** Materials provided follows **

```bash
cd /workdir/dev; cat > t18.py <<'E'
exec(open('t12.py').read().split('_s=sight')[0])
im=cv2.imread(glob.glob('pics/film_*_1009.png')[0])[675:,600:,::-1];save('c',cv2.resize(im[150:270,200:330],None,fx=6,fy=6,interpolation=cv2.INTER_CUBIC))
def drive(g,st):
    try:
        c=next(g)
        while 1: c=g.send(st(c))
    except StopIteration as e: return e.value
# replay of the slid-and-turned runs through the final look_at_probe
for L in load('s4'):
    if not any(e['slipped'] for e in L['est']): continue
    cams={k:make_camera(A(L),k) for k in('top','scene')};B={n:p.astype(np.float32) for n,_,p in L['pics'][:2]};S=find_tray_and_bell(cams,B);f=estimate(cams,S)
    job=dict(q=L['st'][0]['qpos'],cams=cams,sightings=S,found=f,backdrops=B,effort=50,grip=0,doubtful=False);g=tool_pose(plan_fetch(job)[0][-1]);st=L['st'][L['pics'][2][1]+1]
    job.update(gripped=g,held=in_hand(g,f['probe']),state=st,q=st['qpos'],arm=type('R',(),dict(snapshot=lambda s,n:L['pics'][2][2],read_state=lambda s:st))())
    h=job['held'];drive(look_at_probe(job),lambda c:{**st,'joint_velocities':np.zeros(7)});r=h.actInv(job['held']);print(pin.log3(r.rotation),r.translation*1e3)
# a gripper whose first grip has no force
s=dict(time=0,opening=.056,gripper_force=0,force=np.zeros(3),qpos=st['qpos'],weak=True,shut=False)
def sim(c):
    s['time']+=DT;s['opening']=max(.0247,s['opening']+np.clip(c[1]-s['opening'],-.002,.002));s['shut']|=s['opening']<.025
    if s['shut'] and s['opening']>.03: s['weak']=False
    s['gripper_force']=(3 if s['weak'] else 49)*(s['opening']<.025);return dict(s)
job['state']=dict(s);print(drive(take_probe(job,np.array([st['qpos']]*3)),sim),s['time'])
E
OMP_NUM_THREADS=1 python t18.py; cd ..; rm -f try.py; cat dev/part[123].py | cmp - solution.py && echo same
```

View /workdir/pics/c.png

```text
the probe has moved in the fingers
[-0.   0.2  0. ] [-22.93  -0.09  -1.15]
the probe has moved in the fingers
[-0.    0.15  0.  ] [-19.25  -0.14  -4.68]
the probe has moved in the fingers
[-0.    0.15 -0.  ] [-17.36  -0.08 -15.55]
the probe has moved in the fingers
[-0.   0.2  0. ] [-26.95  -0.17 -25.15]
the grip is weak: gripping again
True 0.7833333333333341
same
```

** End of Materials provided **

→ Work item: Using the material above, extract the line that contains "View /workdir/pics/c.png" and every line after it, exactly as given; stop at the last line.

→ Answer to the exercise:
View /workdir/pics/c.png

```text
the probe has moved in the fingers
[-0.   0.2  0. ] [-22.93  -0.09  -1.15]
the probe has moved in the fingers
[-0.    0.15  0.  ] [-19.25  -0.14  -4.68]
the probe has moved in the fingers
[-0.    0.15 -0.  ] [-17.36  -0.08 -15.55]
the probe has moved in the fingers
[-0.   0.2  0. ] [-26.95  -0.17 -25.15]
the grip is weak: gripping again
True 0.7833333333333341
same
```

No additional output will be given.